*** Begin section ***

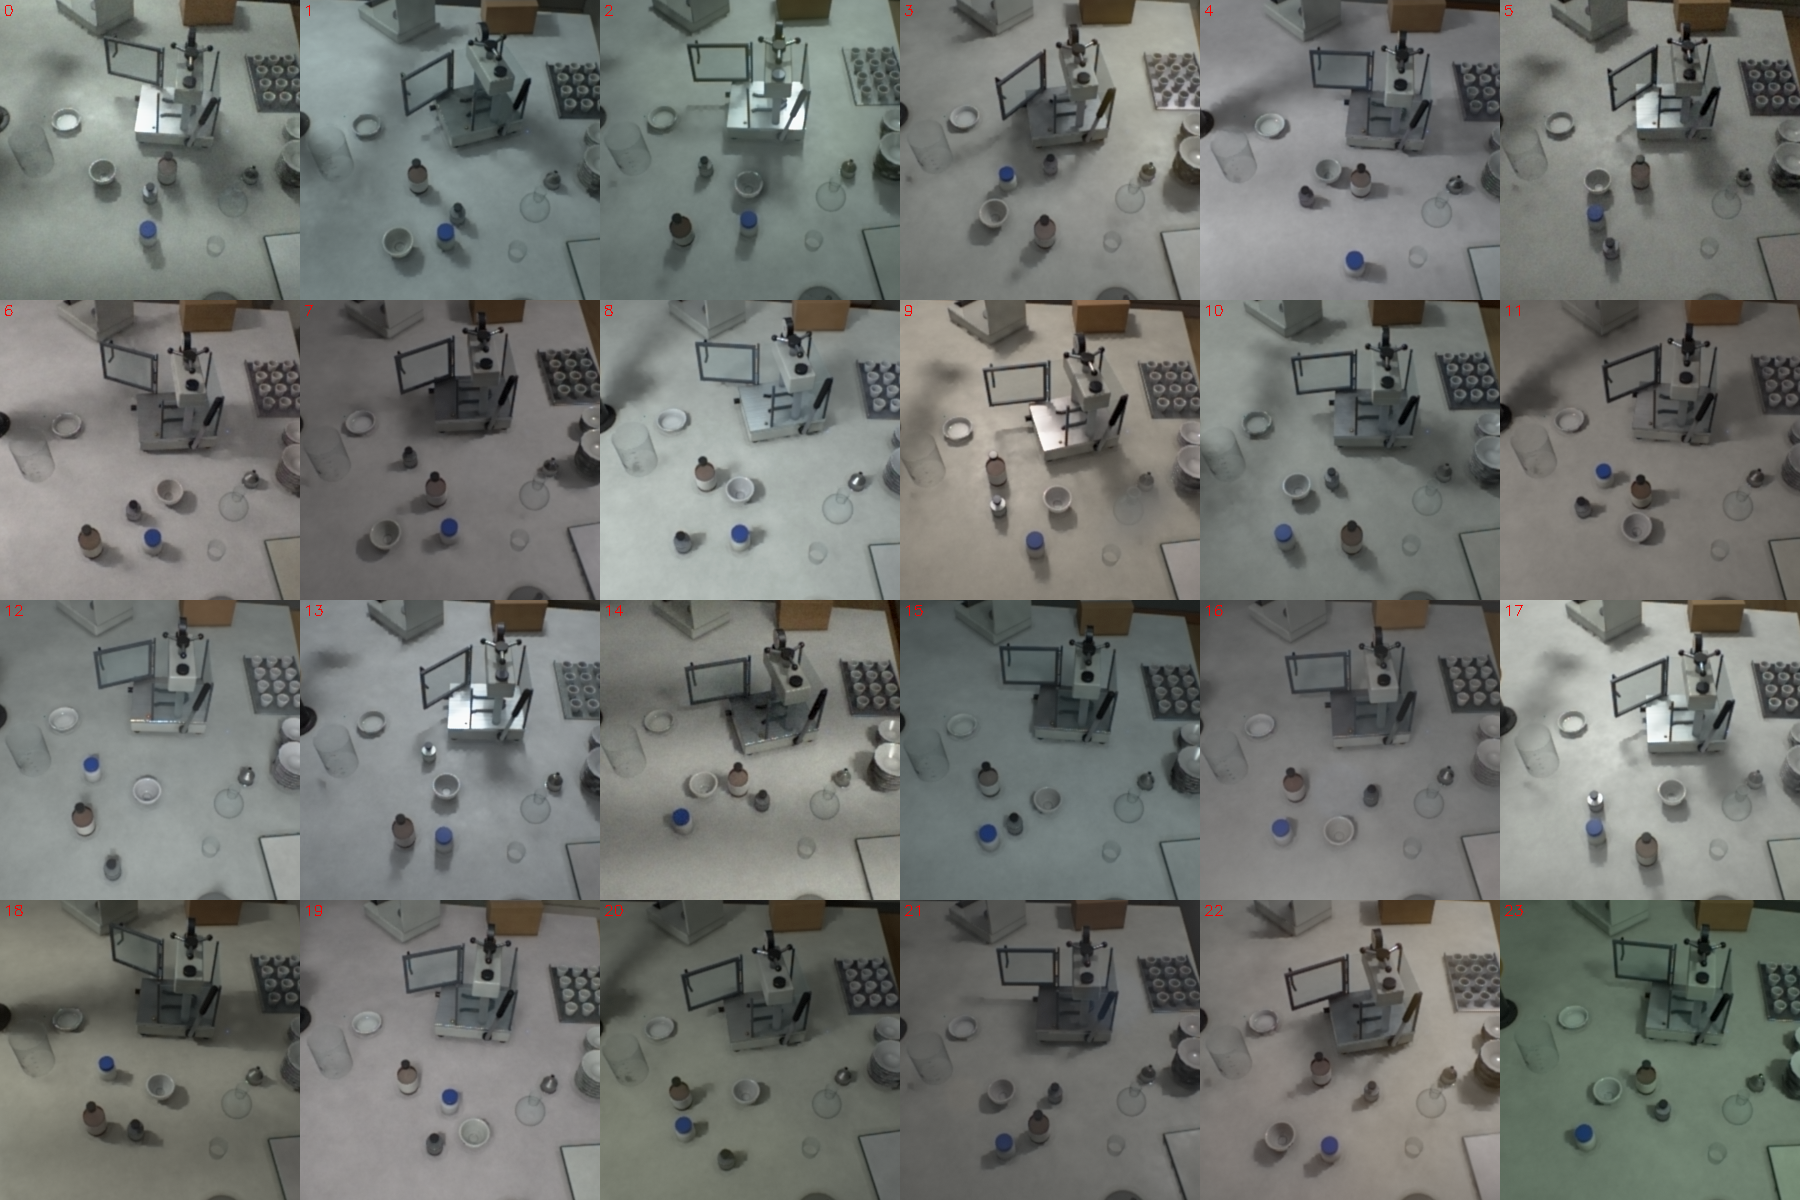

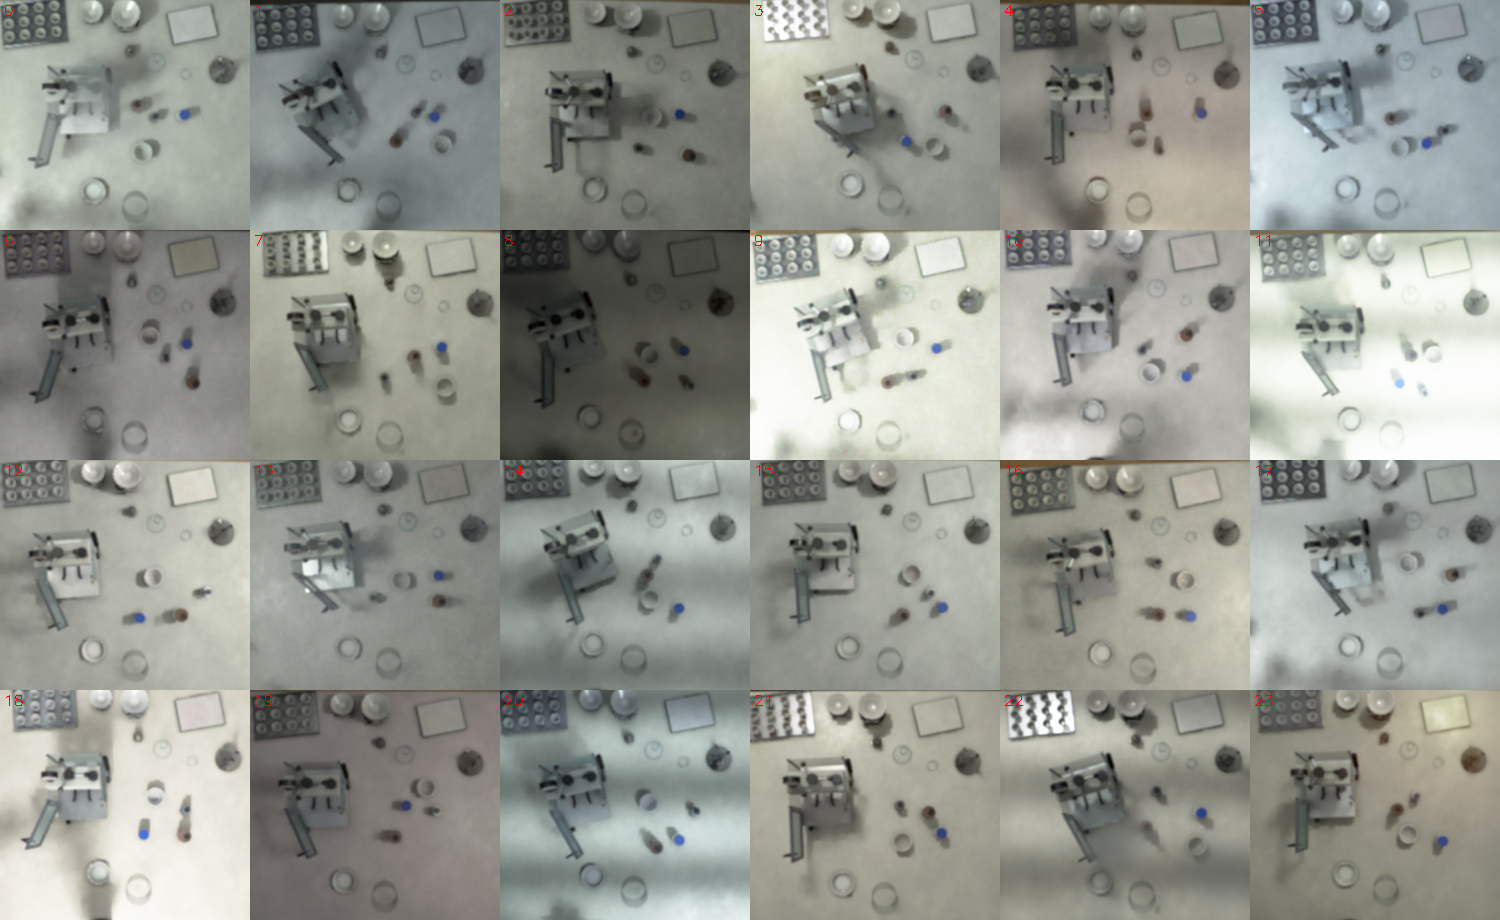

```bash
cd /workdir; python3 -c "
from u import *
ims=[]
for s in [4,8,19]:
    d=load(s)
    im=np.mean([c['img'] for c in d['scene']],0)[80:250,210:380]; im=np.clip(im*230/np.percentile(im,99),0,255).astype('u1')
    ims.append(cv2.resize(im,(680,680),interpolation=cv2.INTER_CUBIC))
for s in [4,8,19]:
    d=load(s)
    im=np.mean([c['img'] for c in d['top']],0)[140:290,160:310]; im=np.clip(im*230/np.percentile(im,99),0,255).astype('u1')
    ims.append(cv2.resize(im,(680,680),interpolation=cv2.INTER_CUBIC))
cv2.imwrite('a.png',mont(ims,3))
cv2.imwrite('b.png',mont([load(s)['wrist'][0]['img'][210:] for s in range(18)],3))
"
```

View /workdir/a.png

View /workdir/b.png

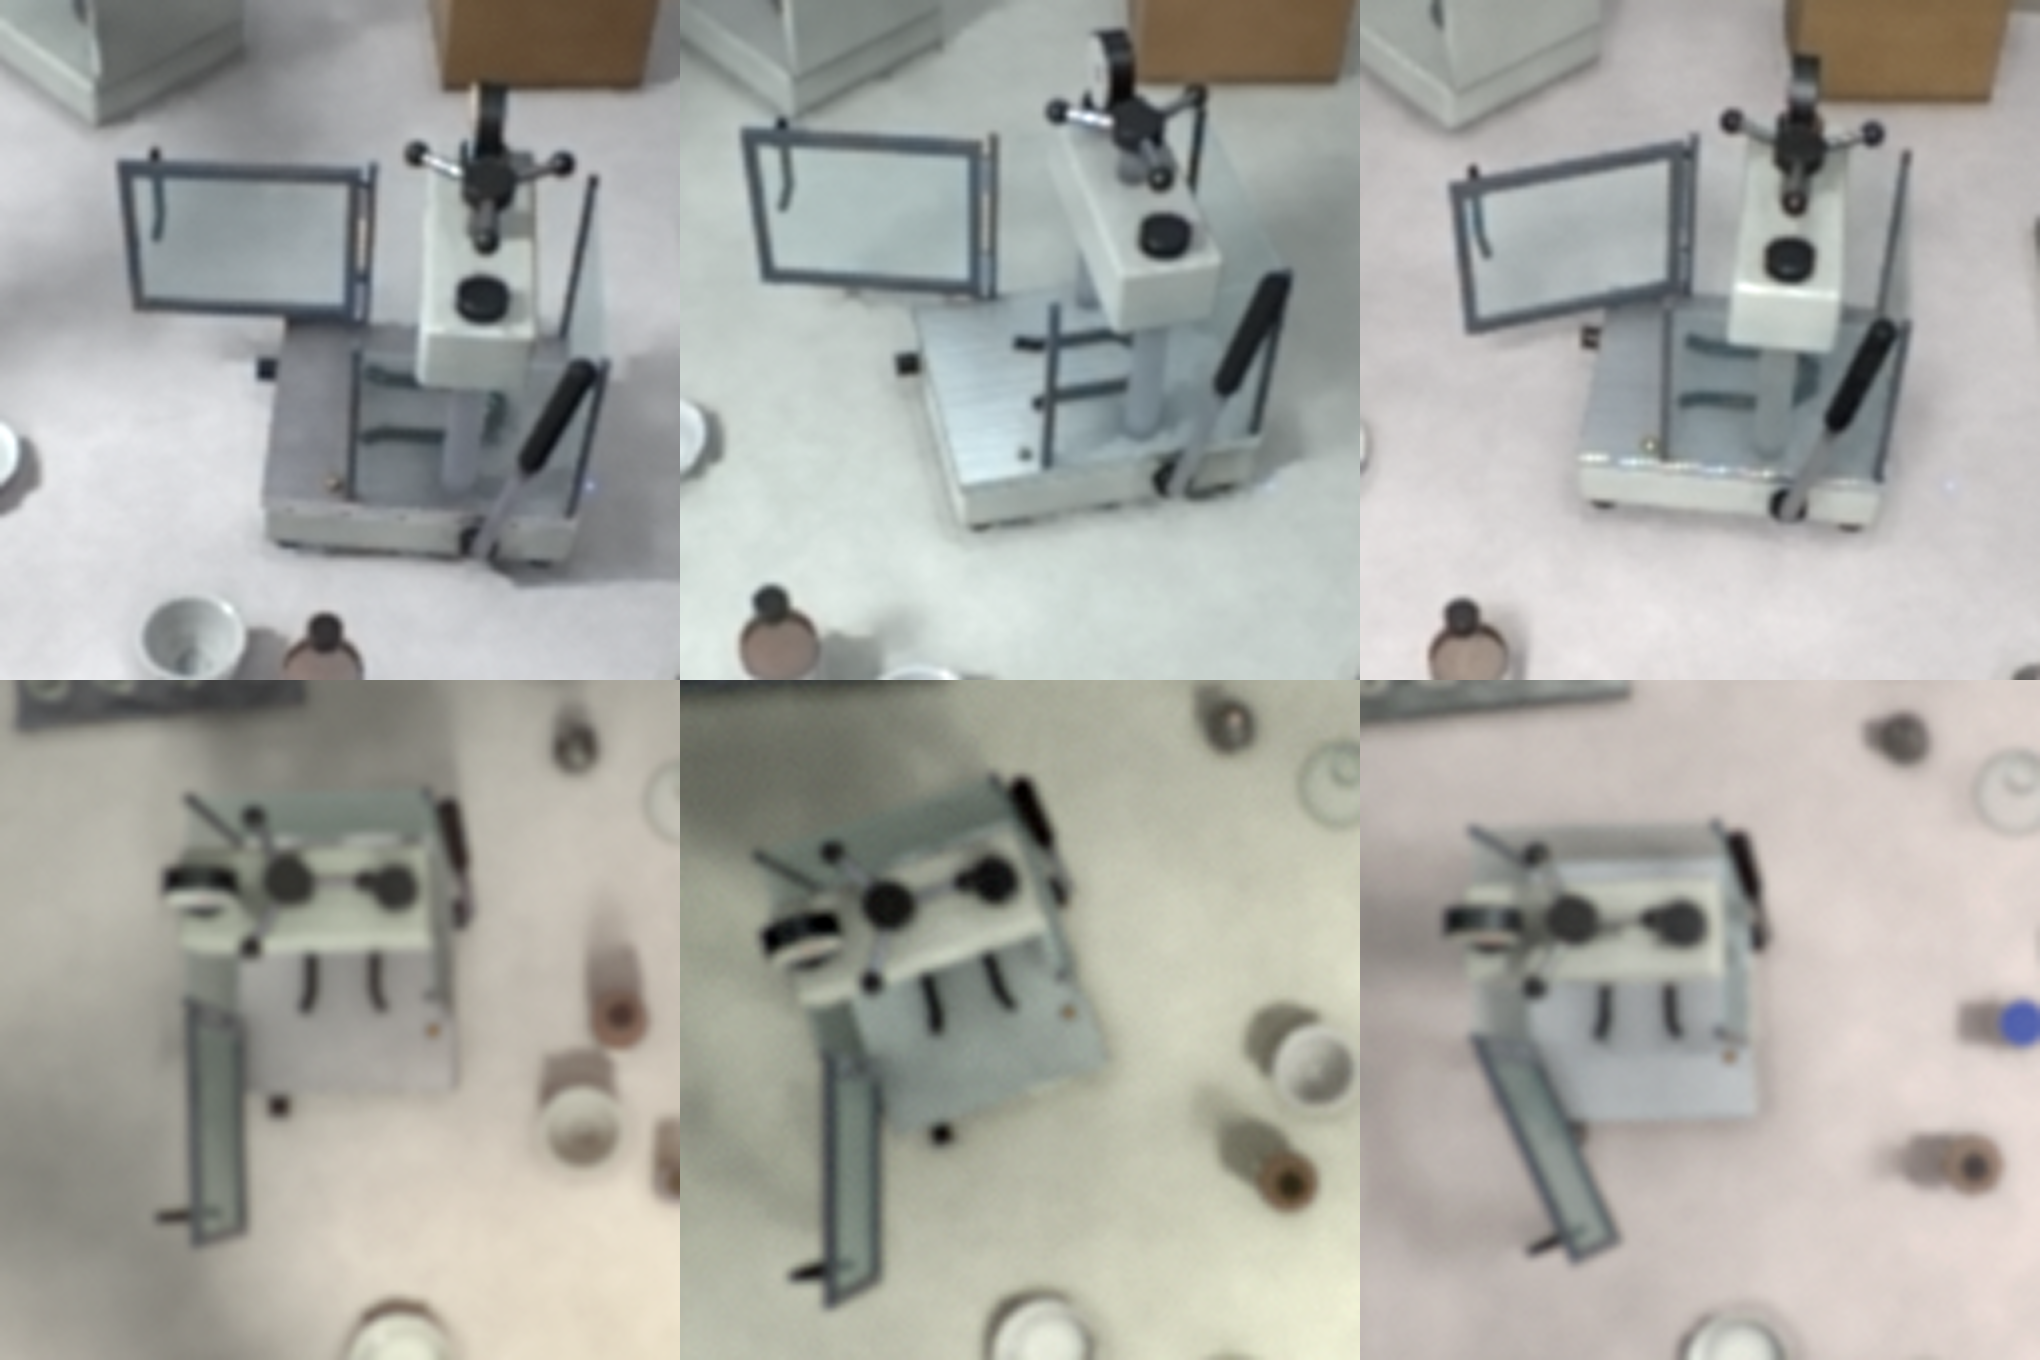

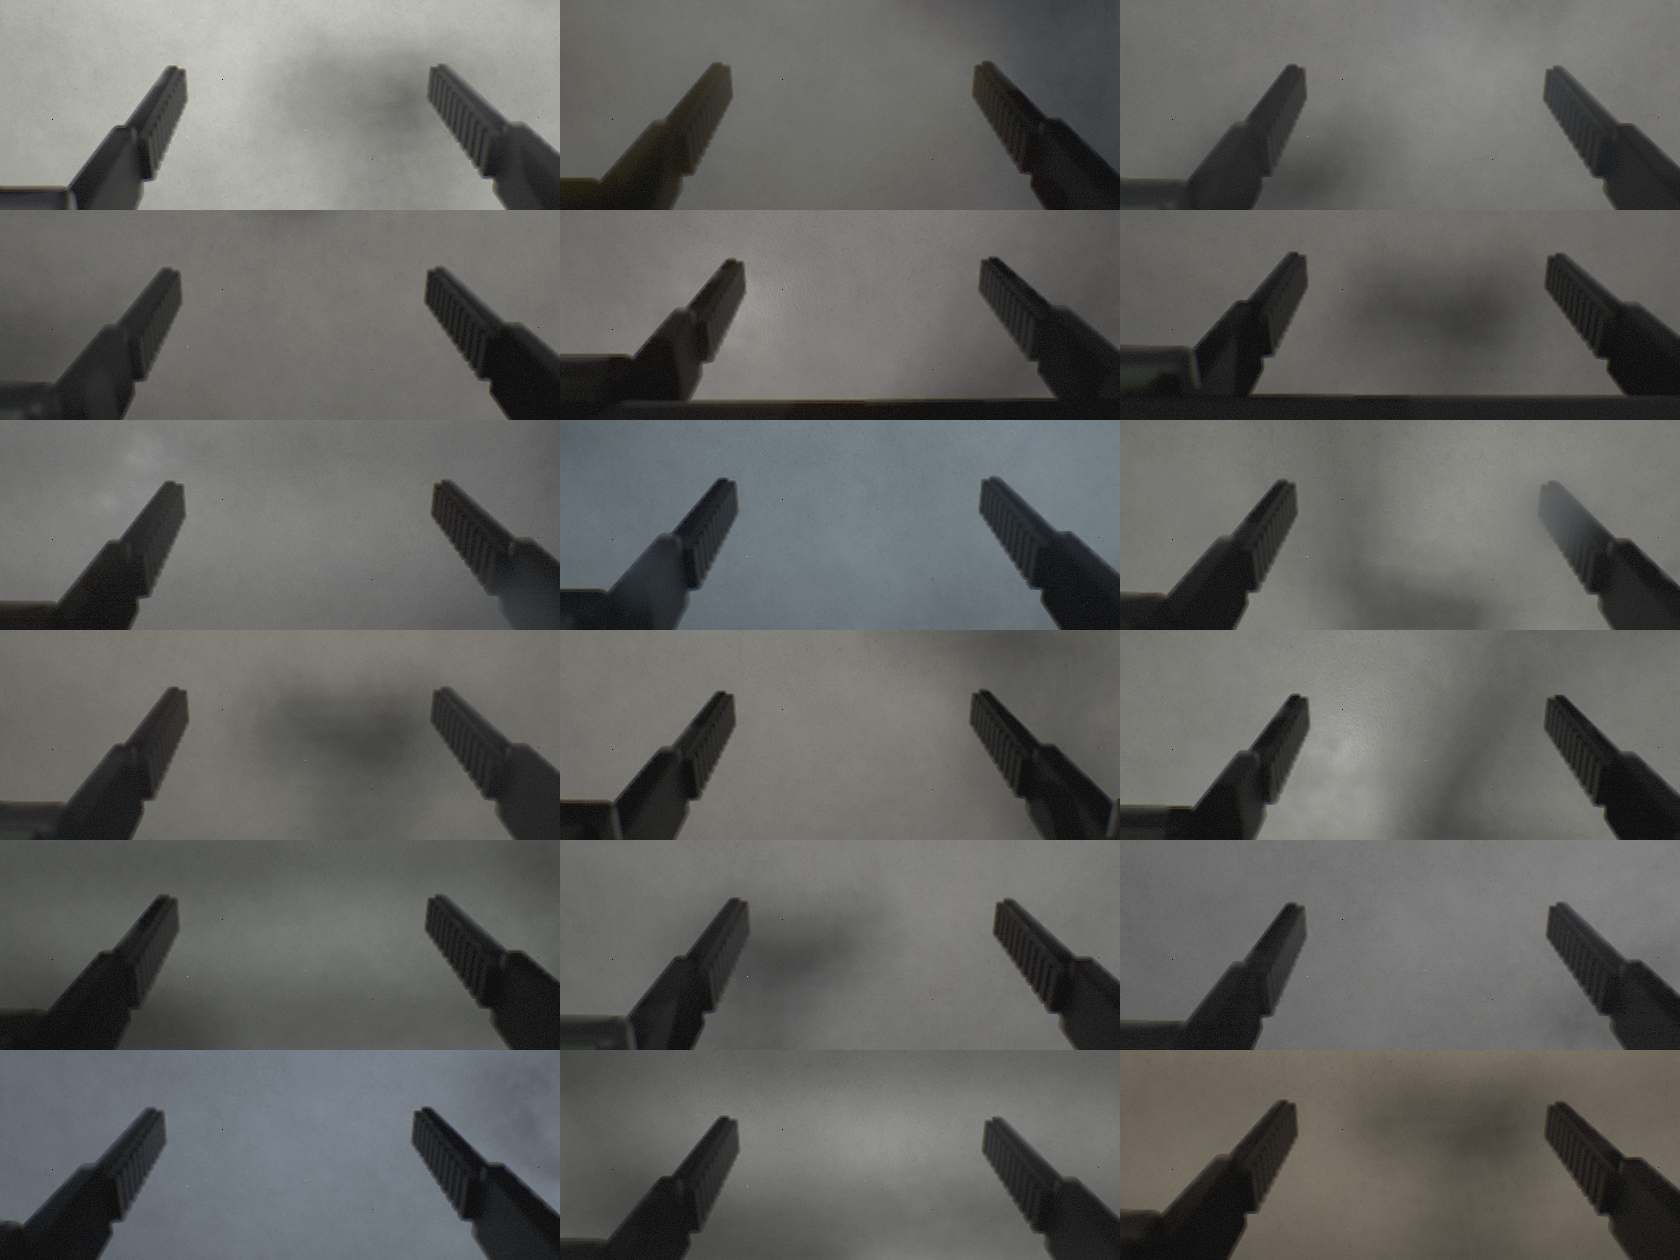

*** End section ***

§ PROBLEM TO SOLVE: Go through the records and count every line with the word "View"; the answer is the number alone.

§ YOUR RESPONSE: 2